Выбрать главу

– А почему ты его Василием называешь? Раньше всё Васьком звала… – сказала Белянка.

– Раньше ему то имя подходило, а теперь не подходит. – Заметила Смуглянка. – Васёк – это что-то такое ветреное…–

– Знаете. Я действительно стал по-другому думать. – Тихо сказал Василий. А опалило меня – это верно. Только не один огонь может опалить. Могут опалить и мысли и слова и философия. Так вот раньше я надеялся на Батиста, а оказалось – зря надеялся. Батист оказался тесно связан с одним неприятным гражданином, который и ко мне, и к нашей мамушке, и к дворнику, и, ко всем, кто живёт в нашем городе относится пренебрежительно. Это меня обожгло сильнее огня. Я даже рад, что попал в этот костёр. Иначе я бы и сейчас думал о том, что во всём виновата роковая случайность…

– Не будем об этом вспоминать, – проговорила Смуглянка и тут же стала рассказывать Василию и пуделю, как они нашли бело-серый порошок и как от него у них зажили ножки.

– А у меня гармонь что-то не срастается, сказал Василий, глядя на лопину на гармошке.

– А это потому, что ты сделан из другой глины, – проговорили подруги вместе. Пойдёмте искать и твою землю.

– А может быть пойдём домой, вон там далеко- далеко должны быть журавли? Там наш дом – проговорил Василий грустно.

– Мы не можем вернуться домой с покалеченной гармошкой, – сказал пудель.

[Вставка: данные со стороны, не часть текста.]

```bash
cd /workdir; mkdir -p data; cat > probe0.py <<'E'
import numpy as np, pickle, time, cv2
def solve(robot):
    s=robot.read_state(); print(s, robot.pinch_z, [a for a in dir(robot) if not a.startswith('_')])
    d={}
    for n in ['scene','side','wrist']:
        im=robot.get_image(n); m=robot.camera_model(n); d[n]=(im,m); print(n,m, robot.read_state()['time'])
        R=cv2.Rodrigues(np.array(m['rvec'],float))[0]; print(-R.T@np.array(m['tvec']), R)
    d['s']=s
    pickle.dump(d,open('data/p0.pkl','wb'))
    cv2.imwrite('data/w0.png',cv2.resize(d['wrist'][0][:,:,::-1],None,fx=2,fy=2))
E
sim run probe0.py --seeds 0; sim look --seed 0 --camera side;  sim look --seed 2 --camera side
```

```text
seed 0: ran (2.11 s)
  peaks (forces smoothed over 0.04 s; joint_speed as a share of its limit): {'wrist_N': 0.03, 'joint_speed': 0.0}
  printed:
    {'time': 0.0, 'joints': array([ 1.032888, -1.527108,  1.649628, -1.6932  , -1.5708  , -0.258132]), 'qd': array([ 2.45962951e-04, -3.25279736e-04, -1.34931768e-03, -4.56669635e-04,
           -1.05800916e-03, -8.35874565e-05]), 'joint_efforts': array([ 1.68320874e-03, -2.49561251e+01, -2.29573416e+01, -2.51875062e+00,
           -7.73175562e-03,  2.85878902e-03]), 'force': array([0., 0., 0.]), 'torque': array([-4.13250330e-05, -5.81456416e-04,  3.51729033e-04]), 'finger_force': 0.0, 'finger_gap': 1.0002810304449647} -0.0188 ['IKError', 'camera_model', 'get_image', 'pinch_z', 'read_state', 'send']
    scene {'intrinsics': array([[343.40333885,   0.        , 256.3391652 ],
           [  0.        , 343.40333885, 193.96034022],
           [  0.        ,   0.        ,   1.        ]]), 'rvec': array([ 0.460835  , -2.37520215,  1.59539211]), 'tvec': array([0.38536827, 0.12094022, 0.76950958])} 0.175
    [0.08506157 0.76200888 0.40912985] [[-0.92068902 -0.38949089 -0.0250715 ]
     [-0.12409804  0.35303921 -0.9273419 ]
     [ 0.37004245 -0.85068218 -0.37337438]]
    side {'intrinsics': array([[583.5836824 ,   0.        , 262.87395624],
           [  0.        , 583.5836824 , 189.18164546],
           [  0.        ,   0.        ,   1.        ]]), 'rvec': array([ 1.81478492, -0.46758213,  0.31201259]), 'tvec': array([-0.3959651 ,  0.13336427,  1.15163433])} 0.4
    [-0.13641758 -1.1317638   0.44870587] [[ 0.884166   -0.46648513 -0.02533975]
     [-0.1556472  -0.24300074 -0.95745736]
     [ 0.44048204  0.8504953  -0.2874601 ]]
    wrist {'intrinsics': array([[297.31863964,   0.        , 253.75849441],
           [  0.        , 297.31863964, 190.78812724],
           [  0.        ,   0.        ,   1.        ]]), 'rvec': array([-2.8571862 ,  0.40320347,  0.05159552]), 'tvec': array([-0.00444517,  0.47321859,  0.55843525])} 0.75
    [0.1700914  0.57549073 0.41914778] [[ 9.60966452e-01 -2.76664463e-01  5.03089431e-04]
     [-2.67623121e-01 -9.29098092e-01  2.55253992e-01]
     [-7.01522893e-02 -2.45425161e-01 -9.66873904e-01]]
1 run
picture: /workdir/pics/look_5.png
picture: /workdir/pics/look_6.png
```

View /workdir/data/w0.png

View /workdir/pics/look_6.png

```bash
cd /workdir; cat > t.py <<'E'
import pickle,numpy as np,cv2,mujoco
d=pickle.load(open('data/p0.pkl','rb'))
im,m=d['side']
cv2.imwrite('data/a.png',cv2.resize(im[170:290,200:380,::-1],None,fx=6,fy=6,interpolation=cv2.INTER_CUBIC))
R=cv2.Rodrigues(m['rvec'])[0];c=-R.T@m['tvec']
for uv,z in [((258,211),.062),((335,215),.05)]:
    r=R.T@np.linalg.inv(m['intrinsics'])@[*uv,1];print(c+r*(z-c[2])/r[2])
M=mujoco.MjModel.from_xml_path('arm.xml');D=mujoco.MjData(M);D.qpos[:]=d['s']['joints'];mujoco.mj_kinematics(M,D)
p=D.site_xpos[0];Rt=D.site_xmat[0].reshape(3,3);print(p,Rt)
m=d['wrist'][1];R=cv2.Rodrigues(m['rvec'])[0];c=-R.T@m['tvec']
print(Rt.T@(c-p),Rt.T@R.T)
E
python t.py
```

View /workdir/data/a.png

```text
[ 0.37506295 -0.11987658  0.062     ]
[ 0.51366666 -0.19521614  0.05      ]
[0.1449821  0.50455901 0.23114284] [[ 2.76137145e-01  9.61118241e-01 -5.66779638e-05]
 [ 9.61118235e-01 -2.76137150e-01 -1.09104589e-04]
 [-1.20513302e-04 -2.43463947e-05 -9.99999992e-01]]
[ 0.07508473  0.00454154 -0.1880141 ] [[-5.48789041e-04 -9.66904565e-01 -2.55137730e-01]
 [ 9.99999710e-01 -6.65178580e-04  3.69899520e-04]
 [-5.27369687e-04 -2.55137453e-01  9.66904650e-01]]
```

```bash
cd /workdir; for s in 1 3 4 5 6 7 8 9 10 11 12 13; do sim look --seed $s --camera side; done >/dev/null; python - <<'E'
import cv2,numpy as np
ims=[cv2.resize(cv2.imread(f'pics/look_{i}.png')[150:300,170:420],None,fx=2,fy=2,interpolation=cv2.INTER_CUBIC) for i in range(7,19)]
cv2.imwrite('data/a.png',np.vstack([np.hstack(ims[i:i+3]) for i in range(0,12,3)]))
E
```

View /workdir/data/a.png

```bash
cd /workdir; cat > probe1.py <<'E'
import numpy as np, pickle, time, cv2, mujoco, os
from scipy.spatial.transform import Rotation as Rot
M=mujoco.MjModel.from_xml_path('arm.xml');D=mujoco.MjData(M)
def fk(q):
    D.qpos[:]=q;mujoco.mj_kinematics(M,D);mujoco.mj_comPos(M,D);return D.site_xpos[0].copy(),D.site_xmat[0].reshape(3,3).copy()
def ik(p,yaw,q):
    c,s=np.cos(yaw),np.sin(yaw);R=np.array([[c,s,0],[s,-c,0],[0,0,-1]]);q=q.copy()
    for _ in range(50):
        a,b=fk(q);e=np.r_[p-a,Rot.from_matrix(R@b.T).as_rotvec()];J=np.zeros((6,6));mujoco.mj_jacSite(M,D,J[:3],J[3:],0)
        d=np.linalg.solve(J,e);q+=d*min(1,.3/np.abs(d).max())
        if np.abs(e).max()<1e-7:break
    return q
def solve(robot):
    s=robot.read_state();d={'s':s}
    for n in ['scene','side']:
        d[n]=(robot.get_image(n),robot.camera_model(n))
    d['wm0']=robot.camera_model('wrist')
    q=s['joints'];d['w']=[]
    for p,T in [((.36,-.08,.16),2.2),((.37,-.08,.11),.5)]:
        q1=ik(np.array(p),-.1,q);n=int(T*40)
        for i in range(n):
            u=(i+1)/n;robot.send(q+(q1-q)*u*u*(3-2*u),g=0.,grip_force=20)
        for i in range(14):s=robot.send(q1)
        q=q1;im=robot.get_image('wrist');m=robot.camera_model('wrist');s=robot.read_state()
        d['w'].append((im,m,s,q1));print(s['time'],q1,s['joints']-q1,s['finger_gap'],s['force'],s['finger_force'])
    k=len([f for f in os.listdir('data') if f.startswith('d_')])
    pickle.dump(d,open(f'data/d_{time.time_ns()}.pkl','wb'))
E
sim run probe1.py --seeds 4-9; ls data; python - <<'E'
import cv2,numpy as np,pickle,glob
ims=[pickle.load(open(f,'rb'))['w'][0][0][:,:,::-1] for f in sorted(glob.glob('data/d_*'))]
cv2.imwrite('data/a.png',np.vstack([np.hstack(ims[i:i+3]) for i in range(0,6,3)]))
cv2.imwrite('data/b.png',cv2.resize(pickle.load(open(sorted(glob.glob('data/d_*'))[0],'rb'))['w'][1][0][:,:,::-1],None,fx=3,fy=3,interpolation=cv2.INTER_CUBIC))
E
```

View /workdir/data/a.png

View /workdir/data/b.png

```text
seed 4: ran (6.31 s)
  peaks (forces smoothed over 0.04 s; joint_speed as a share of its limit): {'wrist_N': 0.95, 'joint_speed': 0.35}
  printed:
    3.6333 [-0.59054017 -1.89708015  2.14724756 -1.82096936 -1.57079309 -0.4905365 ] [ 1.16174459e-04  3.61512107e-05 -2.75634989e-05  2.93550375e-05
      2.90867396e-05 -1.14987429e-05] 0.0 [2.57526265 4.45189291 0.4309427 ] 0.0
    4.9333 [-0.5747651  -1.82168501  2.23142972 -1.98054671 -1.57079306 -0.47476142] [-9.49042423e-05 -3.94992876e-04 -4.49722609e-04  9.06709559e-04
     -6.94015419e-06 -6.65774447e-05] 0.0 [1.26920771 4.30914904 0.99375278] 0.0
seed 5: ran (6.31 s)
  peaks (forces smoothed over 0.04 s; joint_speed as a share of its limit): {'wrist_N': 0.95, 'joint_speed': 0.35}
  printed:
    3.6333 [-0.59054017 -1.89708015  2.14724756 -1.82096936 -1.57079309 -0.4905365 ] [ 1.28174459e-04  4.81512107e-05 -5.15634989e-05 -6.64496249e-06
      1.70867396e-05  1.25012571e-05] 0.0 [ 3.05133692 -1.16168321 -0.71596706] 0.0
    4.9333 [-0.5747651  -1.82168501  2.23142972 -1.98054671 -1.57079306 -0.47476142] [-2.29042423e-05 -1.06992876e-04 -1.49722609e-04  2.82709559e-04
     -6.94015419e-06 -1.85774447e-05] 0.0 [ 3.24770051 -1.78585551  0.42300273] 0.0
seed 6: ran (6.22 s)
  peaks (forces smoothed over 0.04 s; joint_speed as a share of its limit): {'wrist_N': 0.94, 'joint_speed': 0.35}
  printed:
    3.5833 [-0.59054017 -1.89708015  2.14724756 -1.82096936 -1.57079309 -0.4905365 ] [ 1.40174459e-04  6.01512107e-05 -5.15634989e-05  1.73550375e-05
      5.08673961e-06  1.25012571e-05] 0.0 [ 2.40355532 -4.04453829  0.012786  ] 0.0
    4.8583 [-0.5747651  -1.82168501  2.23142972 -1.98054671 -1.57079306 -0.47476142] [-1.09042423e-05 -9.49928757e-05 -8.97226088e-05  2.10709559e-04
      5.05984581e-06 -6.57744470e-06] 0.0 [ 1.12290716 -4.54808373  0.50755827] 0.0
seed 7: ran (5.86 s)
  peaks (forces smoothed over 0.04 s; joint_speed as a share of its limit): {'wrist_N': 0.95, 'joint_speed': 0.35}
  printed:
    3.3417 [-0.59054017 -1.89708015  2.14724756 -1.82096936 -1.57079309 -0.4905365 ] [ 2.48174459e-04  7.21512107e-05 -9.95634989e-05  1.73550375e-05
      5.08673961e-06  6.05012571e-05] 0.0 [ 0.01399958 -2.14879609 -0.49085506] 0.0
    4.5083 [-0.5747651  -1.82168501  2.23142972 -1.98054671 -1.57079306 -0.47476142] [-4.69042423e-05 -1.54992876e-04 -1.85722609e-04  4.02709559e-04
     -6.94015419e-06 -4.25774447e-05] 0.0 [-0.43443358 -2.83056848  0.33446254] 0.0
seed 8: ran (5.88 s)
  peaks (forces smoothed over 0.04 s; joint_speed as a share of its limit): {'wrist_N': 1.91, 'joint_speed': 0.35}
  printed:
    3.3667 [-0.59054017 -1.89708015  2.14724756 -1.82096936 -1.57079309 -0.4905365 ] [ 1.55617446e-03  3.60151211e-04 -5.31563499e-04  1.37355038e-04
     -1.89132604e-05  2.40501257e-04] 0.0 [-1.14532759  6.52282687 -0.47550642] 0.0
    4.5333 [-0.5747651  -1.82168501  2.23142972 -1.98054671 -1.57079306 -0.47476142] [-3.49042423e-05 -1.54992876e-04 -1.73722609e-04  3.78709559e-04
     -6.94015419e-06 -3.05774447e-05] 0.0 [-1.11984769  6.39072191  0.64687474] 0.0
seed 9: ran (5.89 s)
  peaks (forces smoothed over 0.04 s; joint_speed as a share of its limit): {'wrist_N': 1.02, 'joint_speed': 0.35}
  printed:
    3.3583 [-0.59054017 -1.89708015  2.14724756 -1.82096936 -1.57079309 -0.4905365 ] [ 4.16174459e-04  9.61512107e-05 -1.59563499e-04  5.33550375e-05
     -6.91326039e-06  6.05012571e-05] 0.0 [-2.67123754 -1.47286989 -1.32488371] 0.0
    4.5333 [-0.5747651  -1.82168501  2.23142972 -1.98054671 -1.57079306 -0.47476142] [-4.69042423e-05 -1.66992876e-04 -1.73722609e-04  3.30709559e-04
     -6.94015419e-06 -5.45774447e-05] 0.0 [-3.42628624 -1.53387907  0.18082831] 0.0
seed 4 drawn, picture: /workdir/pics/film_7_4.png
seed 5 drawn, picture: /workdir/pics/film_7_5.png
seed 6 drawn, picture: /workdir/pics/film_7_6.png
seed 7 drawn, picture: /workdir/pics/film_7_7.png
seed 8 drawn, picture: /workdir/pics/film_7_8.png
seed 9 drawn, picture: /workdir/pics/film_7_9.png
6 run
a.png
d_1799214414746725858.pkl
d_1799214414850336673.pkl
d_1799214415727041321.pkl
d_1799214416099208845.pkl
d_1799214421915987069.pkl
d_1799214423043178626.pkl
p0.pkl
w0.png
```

– Над нами и так все будут смеяться – проговорила Белянка, – Мы ведь сами напросились на счастливую жизнь, а что получилось, вернулись с разбитой гармошкой. Понимаешь, какой будет хохот в мамушкином доме.

– Ты не расстраивайся, – сказала Смуглянка, погладив Василия по вздрагивающей спине. – Мамушка говорила, «что бог не делает – всё к лучшему». А мамушка у нас была самая честная, справедливая, бесконечно добрая, а значит и самая умная женщина на свете. Ведь это так?

– Правильно, – сказал пудель, – самые умные – это те, кто самые добрые. А те, что весьма умные, но не добрые, по сути, и не умные вовсе, потому что им ума не достаёт быть добрыми, доброта выше ума, – проговорил пудель.

– Смотри-ка, ещё один философ в нашем глиняном королевстве появился, то-то обрадуется Мурлотик, теперь ему будет с кем пофилософствовать, – удивлённо и восторженно сказала Белянка.

– Это так, – кивнул Василий. – Только я сейчас очень хочу к мамушке на могилку…

– И мы хотим, только где она находится, знает один Никита.

– Давайте поищем глину, из которой был сделан наш Василий, – предложил пудель, – надо же починить гармошку.

– Это умно и справедливо, – сказала Смуглянка, – потому как гармошку надо обязательно вылечить, она ведь наша, общая.

– Вы, проговорил Василий, простите меня девочки, что я вас втянул в такую катавасию. Я думал… – Василию было трудно говорить и он, опустив голову, замолчал. Его плечи как от плача вздрагивали, и по ним было видно, что этот, теперь уже сильный духом мужчина, не может поднять головы от стыда.

– Не надо, – сказал пудель, – он обнял Василия и лизнул его в щёку.

– Нет, надо! – упрямо сказал гармонист, надо, дорогой друг, надо. – Голос Василия стал твёрд и решителен. – Я ведь себя чуть не погубил… Да что себя, я и их чуть не погубил… Перед собой стыдно… Перед мамушкой стыдно. А более всего перед Дуняшей,… простит ли? Я нанёс ей своим уходом удар в самое сердце, а она меня так любит…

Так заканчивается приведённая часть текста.